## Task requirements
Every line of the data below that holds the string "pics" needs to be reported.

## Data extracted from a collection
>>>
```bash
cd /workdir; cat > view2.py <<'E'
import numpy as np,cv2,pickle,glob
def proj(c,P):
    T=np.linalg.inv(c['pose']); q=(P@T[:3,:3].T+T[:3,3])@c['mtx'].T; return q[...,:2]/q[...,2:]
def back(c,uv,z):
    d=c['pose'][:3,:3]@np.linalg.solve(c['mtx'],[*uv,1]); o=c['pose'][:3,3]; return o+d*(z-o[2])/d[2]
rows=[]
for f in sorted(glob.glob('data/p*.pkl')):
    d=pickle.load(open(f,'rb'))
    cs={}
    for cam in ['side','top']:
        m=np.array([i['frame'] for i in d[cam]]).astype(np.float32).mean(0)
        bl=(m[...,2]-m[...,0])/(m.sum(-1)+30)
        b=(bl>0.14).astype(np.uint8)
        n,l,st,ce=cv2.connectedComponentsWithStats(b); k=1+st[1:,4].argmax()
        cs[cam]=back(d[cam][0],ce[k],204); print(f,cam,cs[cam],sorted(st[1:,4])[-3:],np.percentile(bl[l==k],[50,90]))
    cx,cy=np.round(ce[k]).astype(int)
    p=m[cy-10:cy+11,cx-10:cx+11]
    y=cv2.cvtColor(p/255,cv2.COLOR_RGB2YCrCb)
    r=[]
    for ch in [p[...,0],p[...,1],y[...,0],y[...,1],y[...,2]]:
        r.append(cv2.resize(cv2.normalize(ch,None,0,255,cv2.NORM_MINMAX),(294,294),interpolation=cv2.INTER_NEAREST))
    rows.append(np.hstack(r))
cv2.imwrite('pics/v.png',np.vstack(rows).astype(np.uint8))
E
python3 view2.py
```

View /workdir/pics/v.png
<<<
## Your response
cv2.imwrite('pics/v.png',np.vstack(rows).astype(np.uint8))
View /workdir/pics/v.png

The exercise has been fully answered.